The former Republican House leaders who could use the room, though, had new jobs as lobbyists, which bothered Democrats. Five minority leaders-turned-lobbyists were singled out in 1997 as having access to the room: Curt Kiser, James M. Lombard, Dale Patchett, Richmond and Jim Tillman.
As the former leaders rested their feet or watched session unfold on a boxy TV, Webster occasionally stopped by to ask them for advice about the legislative process. They were his sounding board, said Kiser, a minority leader-turned-lobbyist-turned general counsel for the Florida Public Service Commission.
The gesture garnered some criticism, and not necessarily about the costs of such a room.
"I just think it was a hypocrisy of pretending you’re gonna be fiscally responsible and then bam, you’re gonna turn around and do that," said former House Democratic Leader Buzz Ritchie, who was in line to become speaker before the Republicans took over.

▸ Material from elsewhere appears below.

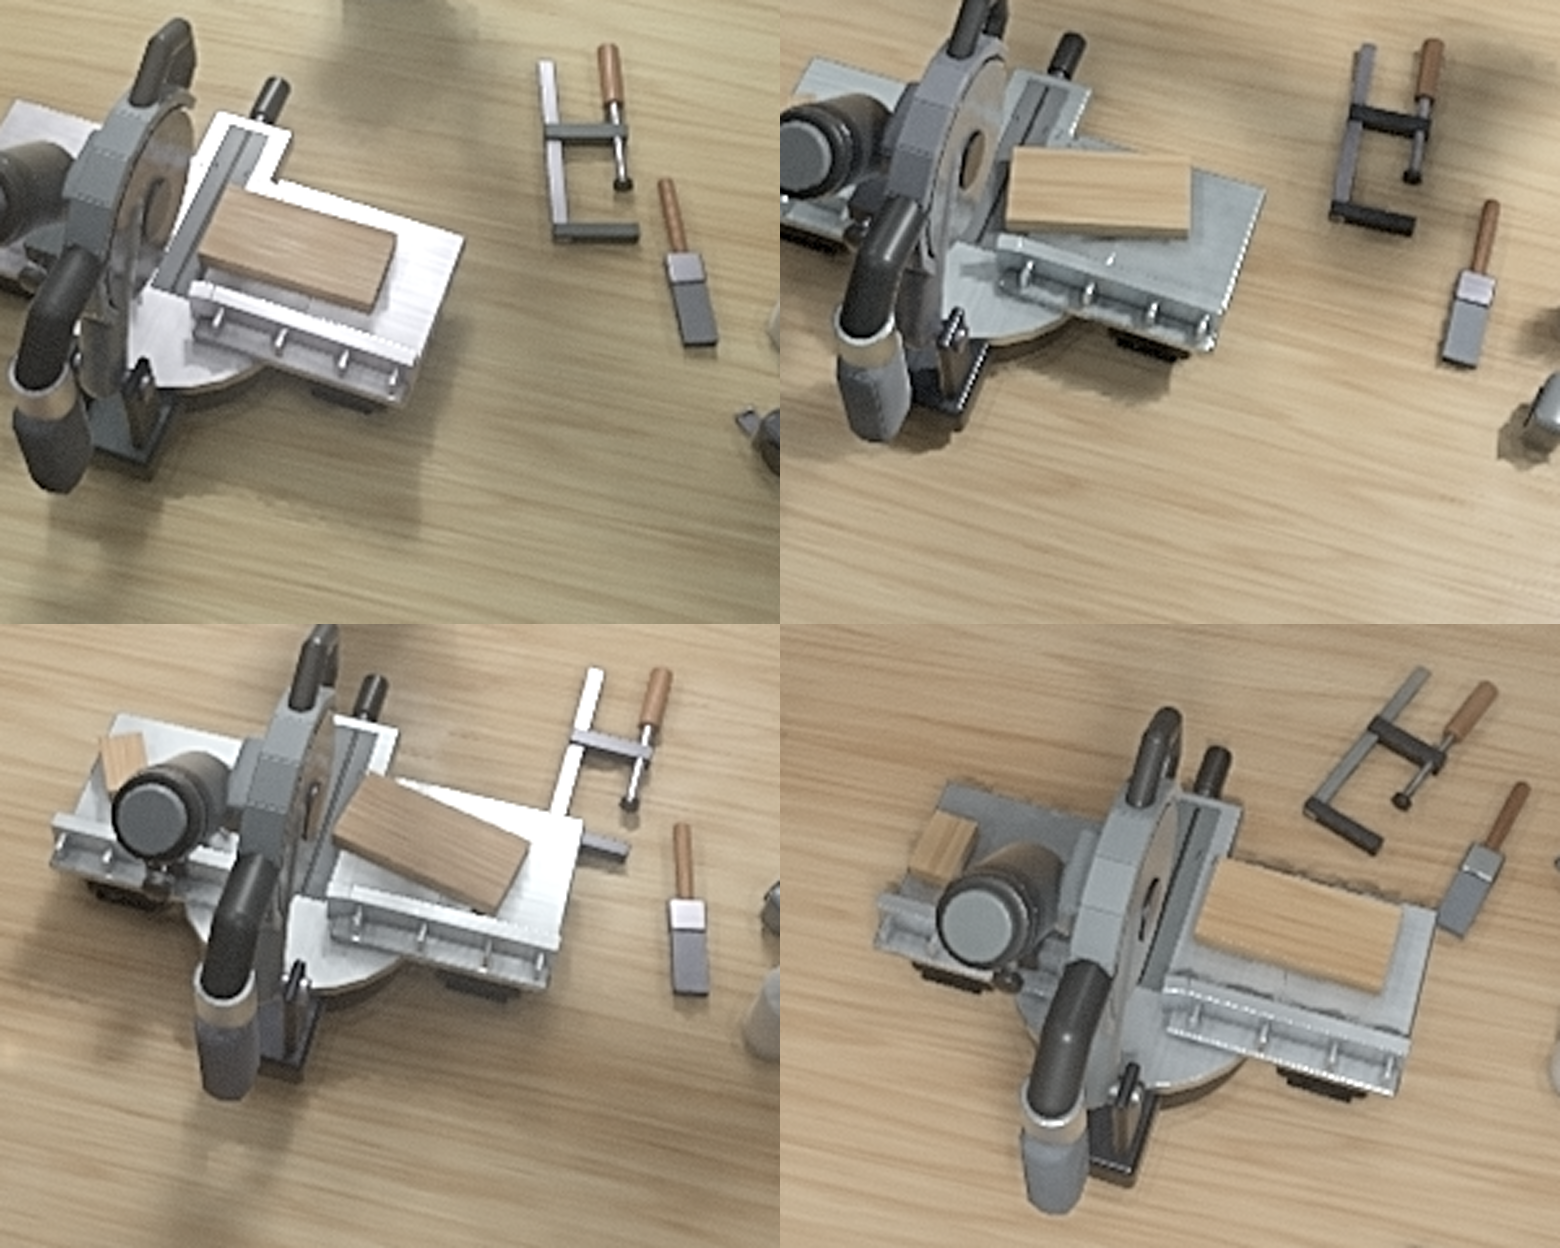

Capitol observers don’t remember Webster as being particularly friendly to lobbyists. In fact, he put new rules in place during his tenure that sought to diminish the influence of lobbyists by keeping them out of his office the last -- and most critical -- week of session.
Still, some saw the leaders-only lounge as a blemish on his transparency scorecard, including the editorial board of the Tampa Bay Times. The board called for the room’s closure and dubbed it a "Republican clubhouse."
"Webster wants to honor the Republican leaders who preceded him and share the spoils of power. A nice painting and a plaque ought to be enough."
Webster moved on, first to the Florida Senate and in 2010 to Congress, but the room remained in some form. His successor, current state Sen. John Thrasher, moved the room to the Majority Office area and converted the old lounge to a staff office, according to the 2000 Tampa Tribune story.
Former minority leaders, speakers and Republican majority leaders still congregate there, lobbyist or not.
"I have to tell you more of the more hilarious moments in my life go on there," Richmond said. "Sandy Mortham (a former minority leader who became Secretary of State) can keep you in stitches."
Richmond has few complaints, save for the absence of the landline phone and the "ancient" box TV.
"The picture’s good, but we don’t have a changer," he said, referring to a remote control.
Demings is attacking Webster for using "taxpayer money to build a lobbyist lounge." It’s true that some newspapers characterized a room Webster set aside for a select group of former Republican leaders turned lobbyists as a "comfortable lounge" enjoyed "at taxpayer expense."
There is plenty of deception and hyperbole mixed in here, though. Webster did not build the room (it was an existing office); it’s unclear how much, if any, taxpayer money went toward its furnishings (maybe a phone line at one point?); and access was generally limited to former Republican leaders.
Moreover, the room is a far cry from the Cognac-ridden and smoke-filled country club-style lounge the ad would have viewers imagine. We rate the claim Mostly False.